I’m still trying to get my head around the news that, after years of badmouthing public equity markets, Steve Schwarzman is thinking of taking Blackstone Group public. It does nicely underscore the basic truth of the private equity business, which is that without public markets on which to buy and sell companies, it couldn’t exist.
When I think about what a publicly traded Blackstone would look like, though, my mind keeps drifting back to the 1960s, when conglomerates like ITT and LTV were the hottest thing in business. The conglomerateurs bought companies in lots of unrelated businesses on the assumption that they could somehow run them better than they had been run before.
It turned out, though, that the conglomerates’ chief assets had been their high stock prices, which allowed them to swallow up companies on the cheap. Once the stock market stopped cooperating, their reason for existence disappeared. In their place arose a new market phenomenon, the leveraged buyout (LBO) fund, which used borrowed money to take underperforming companies off the market and then performed radical surgery–often involving shedding unrelated businesses–before taking them public again.

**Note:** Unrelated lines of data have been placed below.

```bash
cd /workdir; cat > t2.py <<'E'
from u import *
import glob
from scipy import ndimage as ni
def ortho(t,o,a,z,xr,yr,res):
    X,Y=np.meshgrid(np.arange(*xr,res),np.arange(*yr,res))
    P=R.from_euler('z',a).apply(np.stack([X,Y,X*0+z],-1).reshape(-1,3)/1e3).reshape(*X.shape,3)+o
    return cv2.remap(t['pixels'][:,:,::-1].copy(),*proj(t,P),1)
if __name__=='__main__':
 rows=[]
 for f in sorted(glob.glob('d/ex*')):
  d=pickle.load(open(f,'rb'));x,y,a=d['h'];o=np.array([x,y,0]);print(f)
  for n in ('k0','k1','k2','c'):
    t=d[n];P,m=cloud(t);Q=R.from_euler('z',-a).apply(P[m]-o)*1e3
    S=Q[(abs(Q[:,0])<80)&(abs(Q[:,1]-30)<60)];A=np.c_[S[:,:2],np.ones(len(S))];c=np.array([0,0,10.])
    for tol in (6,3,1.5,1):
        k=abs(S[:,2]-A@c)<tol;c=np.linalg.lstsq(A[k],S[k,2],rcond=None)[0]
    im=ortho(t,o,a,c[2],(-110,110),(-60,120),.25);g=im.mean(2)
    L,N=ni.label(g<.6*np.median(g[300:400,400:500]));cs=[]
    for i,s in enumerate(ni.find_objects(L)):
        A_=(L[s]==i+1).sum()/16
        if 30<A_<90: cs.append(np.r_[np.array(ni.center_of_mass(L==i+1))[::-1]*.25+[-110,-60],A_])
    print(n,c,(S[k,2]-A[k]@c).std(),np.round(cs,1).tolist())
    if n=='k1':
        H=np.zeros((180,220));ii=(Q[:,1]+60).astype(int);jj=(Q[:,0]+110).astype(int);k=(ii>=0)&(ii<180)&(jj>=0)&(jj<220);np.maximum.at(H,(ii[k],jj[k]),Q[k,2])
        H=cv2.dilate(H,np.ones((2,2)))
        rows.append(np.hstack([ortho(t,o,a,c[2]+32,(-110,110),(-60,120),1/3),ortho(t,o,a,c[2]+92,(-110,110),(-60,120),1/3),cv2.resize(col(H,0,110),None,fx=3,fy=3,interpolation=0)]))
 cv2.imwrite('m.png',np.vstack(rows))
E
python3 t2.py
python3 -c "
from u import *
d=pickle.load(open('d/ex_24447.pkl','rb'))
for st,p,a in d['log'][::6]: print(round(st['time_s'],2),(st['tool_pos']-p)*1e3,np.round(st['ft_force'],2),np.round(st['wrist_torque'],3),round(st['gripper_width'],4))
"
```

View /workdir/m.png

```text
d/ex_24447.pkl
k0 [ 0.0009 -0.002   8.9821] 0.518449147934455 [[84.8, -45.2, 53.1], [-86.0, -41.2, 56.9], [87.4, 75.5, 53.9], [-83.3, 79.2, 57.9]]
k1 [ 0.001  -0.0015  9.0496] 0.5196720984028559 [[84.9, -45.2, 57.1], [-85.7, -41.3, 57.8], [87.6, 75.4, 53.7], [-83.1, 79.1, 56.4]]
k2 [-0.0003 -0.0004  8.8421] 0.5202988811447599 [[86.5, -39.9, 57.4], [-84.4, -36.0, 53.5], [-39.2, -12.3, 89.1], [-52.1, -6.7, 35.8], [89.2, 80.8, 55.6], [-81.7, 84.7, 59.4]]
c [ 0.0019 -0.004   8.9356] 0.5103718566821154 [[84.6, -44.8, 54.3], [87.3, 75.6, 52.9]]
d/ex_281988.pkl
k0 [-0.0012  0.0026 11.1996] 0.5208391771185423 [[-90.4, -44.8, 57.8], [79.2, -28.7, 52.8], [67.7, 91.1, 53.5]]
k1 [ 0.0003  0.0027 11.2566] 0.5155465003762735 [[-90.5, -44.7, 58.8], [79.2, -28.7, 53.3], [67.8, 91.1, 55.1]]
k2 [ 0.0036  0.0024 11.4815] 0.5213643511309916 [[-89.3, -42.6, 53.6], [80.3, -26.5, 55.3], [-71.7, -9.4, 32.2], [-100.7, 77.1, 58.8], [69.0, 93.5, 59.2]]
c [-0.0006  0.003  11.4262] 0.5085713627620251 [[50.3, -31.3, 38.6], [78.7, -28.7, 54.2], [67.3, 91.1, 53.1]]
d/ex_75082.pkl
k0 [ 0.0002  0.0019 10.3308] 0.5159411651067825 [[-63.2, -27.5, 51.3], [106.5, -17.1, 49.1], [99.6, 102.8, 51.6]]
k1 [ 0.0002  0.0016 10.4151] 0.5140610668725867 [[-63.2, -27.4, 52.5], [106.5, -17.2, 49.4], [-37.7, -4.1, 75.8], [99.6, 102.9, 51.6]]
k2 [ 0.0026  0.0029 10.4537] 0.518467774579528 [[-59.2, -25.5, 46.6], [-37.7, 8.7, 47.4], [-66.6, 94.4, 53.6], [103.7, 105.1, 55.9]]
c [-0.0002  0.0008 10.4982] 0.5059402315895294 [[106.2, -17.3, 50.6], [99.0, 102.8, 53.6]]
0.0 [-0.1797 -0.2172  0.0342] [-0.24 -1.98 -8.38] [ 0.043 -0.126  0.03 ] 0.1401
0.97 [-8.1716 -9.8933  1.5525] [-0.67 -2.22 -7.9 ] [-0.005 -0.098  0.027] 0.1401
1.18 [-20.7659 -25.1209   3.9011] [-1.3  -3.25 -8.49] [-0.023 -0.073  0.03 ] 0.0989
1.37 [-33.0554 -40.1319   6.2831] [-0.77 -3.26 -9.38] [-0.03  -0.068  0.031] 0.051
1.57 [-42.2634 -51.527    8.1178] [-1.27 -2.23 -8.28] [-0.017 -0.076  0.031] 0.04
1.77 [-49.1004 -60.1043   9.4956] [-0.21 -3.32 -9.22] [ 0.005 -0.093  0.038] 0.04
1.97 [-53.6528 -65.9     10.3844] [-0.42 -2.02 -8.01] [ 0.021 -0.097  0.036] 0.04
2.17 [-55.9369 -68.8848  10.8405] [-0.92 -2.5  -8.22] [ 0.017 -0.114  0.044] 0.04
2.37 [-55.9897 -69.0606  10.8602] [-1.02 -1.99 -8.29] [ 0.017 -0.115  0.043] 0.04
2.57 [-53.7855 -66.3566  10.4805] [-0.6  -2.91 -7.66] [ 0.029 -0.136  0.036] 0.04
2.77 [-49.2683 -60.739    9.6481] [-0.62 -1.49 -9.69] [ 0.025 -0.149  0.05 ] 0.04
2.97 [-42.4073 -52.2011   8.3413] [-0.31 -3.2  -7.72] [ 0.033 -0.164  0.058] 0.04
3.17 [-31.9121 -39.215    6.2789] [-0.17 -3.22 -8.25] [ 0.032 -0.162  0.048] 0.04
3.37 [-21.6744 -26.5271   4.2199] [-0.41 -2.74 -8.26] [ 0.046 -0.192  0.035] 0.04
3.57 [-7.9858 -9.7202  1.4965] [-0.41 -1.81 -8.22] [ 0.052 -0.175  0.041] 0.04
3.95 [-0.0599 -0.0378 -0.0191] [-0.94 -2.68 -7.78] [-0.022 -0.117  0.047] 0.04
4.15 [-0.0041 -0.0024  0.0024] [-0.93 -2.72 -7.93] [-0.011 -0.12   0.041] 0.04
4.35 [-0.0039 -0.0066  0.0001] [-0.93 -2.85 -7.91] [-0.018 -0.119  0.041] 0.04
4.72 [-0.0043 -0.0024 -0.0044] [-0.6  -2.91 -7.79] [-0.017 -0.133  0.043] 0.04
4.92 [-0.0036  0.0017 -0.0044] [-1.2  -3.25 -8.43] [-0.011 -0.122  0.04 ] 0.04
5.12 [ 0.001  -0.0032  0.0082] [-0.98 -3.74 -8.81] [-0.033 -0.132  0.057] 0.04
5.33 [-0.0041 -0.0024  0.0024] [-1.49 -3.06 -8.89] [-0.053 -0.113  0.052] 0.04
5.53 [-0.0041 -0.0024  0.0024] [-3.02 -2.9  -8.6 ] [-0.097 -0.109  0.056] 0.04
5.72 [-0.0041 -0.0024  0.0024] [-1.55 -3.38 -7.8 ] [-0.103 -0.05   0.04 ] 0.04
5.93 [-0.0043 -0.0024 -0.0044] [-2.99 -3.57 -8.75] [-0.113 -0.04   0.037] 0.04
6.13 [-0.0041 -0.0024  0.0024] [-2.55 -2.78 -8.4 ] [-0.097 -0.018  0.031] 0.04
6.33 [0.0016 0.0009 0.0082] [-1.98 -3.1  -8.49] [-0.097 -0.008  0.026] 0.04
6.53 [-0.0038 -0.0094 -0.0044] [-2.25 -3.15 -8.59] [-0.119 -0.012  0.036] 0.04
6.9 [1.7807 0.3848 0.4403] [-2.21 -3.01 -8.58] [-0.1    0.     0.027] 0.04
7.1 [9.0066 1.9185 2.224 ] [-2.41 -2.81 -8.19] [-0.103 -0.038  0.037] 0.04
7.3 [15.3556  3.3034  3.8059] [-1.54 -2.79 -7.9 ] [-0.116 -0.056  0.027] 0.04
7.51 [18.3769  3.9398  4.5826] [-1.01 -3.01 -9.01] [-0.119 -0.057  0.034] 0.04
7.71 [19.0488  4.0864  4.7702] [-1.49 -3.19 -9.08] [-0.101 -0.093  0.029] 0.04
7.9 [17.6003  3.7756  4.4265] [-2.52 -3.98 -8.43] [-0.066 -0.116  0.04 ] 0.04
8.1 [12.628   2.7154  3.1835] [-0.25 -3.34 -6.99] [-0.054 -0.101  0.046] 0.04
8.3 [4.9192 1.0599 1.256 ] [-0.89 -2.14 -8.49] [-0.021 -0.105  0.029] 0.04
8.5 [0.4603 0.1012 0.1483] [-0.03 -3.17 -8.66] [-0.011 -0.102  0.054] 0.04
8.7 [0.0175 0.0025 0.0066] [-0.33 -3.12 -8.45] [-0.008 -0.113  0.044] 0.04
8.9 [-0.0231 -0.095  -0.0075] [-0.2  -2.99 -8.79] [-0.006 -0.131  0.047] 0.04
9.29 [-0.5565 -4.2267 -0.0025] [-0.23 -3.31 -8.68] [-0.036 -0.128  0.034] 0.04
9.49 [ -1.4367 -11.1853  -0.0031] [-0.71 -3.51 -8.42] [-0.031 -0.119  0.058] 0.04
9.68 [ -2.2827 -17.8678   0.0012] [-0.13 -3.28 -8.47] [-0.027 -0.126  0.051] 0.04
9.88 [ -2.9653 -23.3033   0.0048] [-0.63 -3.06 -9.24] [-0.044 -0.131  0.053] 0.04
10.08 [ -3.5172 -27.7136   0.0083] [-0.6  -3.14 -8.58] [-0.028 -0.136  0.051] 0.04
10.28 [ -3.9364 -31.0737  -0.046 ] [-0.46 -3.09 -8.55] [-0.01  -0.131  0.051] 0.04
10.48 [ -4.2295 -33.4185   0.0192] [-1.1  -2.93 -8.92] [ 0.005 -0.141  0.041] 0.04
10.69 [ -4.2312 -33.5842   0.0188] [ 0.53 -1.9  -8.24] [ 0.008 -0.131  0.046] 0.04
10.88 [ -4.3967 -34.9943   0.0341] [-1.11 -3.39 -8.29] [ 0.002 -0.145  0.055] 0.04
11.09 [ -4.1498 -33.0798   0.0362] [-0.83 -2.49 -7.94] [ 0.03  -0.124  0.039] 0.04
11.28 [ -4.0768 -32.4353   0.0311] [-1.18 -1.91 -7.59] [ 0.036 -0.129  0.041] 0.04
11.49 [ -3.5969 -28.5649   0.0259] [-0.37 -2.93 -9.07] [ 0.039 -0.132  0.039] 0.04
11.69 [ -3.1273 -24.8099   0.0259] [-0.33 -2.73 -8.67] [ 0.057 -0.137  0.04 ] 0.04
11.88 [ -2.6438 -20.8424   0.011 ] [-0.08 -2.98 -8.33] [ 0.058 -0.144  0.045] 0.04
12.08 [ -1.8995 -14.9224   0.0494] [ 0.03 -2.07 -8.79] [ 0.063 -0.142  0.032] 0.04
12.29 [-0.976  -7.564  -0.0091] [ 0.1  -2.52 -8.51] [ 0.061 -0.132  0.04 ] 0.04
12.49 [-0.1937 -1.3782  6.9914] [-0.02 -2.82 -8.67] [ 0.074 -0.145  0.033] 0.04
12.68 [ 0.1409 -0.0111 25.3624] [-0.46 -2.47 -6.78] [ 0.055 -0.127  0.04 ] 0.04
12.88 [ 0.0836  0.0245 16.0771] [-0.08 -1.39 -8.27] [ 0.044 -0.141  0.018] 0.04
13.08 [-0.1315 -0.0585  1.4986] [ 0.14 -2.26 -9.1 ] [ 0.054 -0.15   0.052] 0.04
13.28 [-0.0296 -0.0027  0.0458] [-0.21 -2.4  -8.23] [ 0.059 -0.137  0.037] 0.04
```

You probably see where I’m headed here: The most successful LBO artists grew into today’s private equity firms, the biggest of which–like Blackstone–manage investments in dozens of companies at once. Sort of like, you know, a conglomerate. And with Blackstone mulling an IPO, the speculation is that several of its competitors may follow suit.
Now there are surely some important differences that I’m ignoring here. And there are conglomerates that work pretty well: Berkshire Hathaway thanks to the consistency and financial acumen of its CEO, Warren Buffett; and General Electric thanks to its relentless focus on developing top managers. Blackstone may turn out to have a differentiating skill set like that, too. But it’s just not possible that all the big private equity firms do. And if they go public, that will eventually become apparent to one and all, just as it did with the conglomerateurs of the 1960s.